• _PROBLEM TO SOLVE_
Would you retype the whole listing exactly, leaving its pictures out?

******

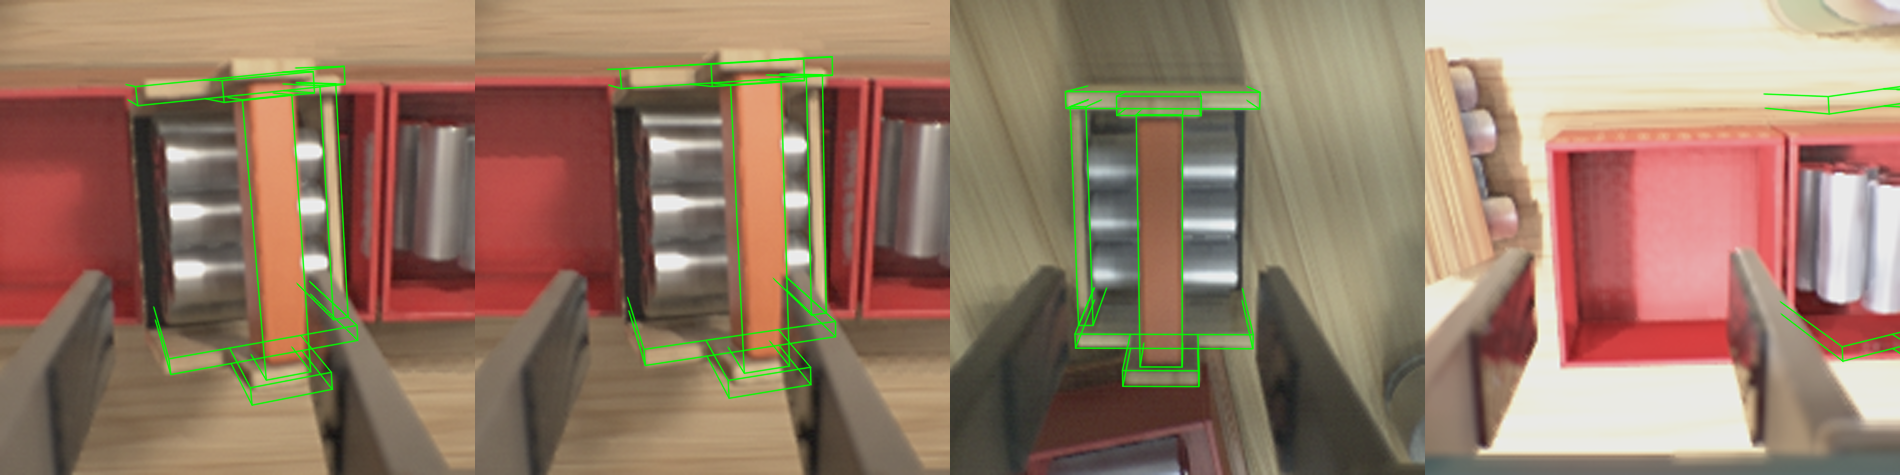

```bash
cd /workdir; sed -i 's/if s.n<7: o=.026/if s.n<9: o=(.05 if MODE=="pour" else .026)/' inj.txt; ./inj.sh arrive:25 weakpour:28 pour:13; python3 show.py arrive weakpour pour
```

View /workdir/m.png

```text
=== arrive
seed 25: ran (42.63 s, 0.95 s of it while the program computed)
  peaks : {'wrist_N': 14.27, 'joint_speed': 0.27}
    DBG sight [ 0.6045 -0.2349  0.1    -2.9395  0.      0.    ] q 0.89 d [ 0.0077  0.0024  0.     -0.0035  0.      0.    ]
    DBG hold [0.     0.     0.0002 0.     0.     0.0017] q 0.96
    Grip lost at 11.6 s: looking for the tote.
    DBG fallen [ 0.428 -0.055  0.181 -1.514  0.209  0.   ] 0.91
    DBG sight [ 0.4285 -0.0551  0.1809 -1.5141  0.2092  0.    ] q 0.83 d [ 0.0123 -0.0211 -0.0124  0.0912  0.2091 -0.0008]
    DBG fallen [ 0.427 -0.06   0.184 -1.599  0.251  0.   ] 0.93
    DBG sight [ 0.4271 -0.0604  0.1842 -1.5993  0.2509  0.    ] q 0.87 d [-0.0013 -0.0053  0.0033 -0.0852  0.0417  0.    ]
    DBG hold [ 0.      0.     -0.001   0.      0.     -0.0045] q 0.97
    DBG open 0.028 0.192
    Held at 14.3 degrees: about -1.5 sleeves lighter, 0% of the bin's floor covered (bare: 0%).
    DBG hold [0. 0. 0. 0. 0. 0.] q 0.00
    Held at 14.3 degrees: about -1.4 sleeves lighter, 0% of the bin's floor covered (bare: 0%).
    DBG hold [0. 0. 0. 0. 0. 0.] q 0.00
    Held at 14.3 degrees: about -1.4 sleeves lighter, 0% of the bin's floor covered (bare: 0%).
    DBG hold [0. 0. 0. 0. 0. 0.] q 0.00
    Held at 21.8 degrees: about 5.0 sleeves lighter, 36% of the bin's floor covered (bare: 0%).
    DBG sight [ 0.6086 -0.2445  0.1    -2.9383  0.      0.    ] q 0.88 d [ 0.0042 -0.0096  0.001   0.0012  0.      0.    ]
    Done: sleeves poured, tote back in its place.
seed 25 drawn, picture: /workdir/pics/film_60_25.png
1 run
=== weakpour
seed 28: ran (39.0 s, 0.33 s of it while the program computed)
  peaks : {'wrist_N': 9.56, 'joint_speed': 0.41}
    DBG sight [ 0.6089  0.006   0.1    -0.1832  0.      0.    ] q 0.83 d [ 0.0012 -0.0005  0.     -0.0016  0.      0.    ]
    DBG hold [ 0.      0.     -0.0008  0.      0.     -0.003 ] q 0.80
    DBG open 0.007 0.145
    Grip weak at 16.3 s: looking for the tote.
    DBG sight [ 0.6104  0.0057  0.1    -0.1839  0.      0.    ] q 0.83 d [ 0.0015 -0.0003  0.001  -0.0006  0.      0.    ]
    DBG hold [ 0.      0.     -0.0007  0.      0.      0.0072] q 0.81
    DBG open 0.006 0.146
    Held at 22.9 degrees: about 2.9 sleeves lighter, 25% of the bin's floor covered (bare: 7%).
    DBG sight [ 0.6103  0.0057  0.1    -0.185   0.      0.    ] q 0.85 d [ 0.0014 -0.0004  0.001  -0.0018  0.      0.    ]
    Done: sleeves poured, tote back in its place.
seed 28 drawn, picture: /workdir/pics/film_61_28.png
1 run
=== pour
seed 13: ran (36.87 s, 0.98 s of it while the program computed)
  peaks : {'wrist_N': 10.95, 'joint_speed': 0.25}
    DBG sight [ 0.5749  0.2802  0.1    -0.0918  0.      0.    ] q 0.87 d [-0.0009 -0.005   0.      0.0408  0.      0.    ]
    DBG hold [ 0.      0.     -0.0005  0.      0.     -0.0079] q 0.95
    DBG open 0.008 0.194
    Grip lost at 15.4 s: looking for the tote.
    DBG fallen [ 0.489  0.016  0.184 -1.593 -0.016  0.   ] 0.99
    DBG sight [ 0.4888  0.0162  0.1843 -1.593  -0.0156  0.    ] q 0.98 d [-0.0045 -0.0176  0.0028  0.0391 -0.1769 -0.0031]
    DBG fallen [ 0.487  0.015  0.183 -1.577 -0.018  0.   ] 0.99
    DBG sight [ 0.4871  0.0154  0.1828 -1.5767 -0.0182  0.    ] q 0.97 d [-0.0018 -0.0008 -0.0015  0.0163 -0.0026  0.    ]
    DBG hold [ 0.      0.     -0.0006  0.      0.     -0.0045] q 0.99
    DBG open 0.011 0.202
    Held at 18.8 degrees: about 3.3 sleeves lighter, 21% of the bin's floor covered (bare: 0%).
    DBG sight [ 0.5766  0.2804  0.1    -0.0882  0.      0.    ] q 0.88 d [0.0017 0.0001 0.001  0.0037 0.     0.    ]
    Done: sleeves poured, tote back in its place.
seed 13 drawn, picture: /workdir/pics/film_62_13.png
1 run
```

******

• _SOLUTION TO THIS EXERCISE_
```bash
cd /workdir; sed -i 's/if s.n<7: o=.026/if s.n<9: o=(.05 if MODE=="pour" else .026)/' inj.txt; ./inj.sh arrive:25 weakpour:28 pour:13; python3 show.py arrive weakpour pour
```

View /workdir/m.png

```text
=== arrive
seed 25: ran (42.63 s, 0.95 s of it while the program computed)
  peaks : {'wrist_N': 14.27, 'joint_speed': 0.27}
    DBG sight [ 0.6045 -0.2349  0.1    -2.9395  0.      0.    ] q 0.89 d [ 0.0077  0.0024  0.     -0.0035  0.      0.    ]
    DBG hold [0.     0.     0.0002 0.     0.     0.0017] q 0.96
    Grip lost at 11.6 s: looking for the tote.
    DBG fallen [ 0.428 -0.055  0.181 -1.514  0.209  0.   ] 0.91
    DBG sight [ 0.4285 -0.0551  0.1809 -1.5141  0.2092  0.    ] q 0.83 d [ 0.0123 -0.0211 -0.0124  0.0912  0.2091 -0.0008]
    DBG fallen [ 0.427 -0.06   0.184 -1.599  0.251  0.   ] 0.93
    DBG sight [ 0.4271 -0.0604  0.1842 -1.5993  0.2509  0.    ] q 0.87 d [-0.0013 -0.0053  0.0033 -0.0852  0.0417  0.    ]
    DBG hold [ 0.      0.     -0.001   0.      0.     -0.0045] q 0.97
    DBG open 0.028 0.192
    Held at 14.3 degrees: about -1.5 sleeves lighter, 0% of the bin's floor covered (bare: 0%).
    DBG hold [0. 0. 0. 0. 0. 0.] q 0.00
    Held at 14.3 degrees: about -1.4 sleeves lighter, 0% of the bin's floor covered (bare: 0%).
    DBG hold [0. 0. 0. 0. 0. 0.] q 0.00
    Held at 14.3 degrees: about -1.4 sleeves lighter, 0% of the bin's floor covered (bare: 0%).
    DBG hold [0. 0. 0. 0. 0. 0.] q 0.00
    Held at 21.8 degrees: about 5.0 sleeves lighter, 36% of the bin's floor covered (bare: 0%).
    DBG sight [ 0.6086 -0.2445  0.1    -2.9383  0.      0.    ] q 0.88 d [ 0.0042 -0.0096  0.001   0.0012  0.      0.    ]
    Done: sleeves poured, tote back in its place.
seed 25 drawn, picture: /workdir/pics/film_60_25.png
1 run
=== weakpour
seed 28: ran (39.0 s, 0.33 s of it while the program computed)
  peaks : {'wrist_N': 9.56, 'joint_speed': 0.41}
    DBG sight [ 0.6089  0.006   0.1    -0.1832  0.      0.    ] q 0.83 d [ 0.0012 -0.0005  0.     -0.0016  0.      0.    ]
    DBG hold [ 0.      0.     -0.0008  0.      0.     -0.003 ] q 0.80
    DBG open 0.007 0.145
    Grip weak at 16.3 s: looking for the tote.
    DBG sight [ 0.6104  0.0057  0.1    -0.1839  0.      0.    ] q 0.83 d [ 0.0015 -0.0003  0.001  -0.0006  0.      0.    ]
    DBG hold [ 0.      0.     -0.0007  0.      0.      0.0072] q 0.81
    DBG open 0.006 0.146
    Held at 22.9 degrees: about 2.9 sleeves lighter, 25% of the bin's floor covered (bare: 7%).
    DBG sight [ 0.6103  0.0057  0.1    -0.185   0.      0.    ] q 0.85 d [ 0.0014 -0.0004  0.001  -0.0018  0.      0.    ]
    Done: sleeves poured, tote back in its place.
seed 28 drawn, picture: /workdir/pics/film_61_28.png
1 run
=== pour
seed 13: ran (36.87 s, 0.98 s of it while the program computed)
  peaks : {'wrist_N': 10.95, 'joint_speed': 0.25}
    DBG sight [ 0.5749  0.2802  0.1    -0.0918  0.      0.    ] q 0.87 d [-0.0009 -0.005   0.      0.0408  0.      0.    ]
    DBG hold [ 0.      0.     -0.0005  0.      0.     -0.0079] q 0.95
    DBG open 0.008 0.194
    Grip lost at 15.4 s: looking for the tote.
    DBG fallen [ 0.489  0.016  0.184 -1.593 -0.016  0.   ] 0.99
    DBG sight [ 0.4888  0.0162  0.1843 -1.593  -0.0156  0.    ] q 0.98 d [-0.0045 -0.0176  0.0028  0.0391 -0.1769 -0.0031]
    DBG fallen [ 0.487  0.015  0.183 -1.577 -0.018  0.   ] 0.99
    DBG sight [ 0.4871  0.0154  0.1828 -1.5767 -0.0182  0.    ] q 0.97 d [-0.0018 -0.0008 -0.0015  0.0163 -0.0026  0.    ]
    DBG hold [ 0.      0.     -0.0006  0.      0.     -0.0045] q 0.99
    DBG open 0.011 0.202
    Held at 18.8 degrees: about 3.3 sleeves lighter, 21% of the bin's floor covered (bare: 0%).
    DBG sight [ 0.5766  0.2804  0.1    -0.0882  0.      0.    ] q 0.88 d [0.0017 0.0001 0.001  0.0037 0.     0.    ]
    Done: sleeves poured, tote back in its place.
seed 13 drawn, picture: /workdir/pics/film_62_13.png
1 run
```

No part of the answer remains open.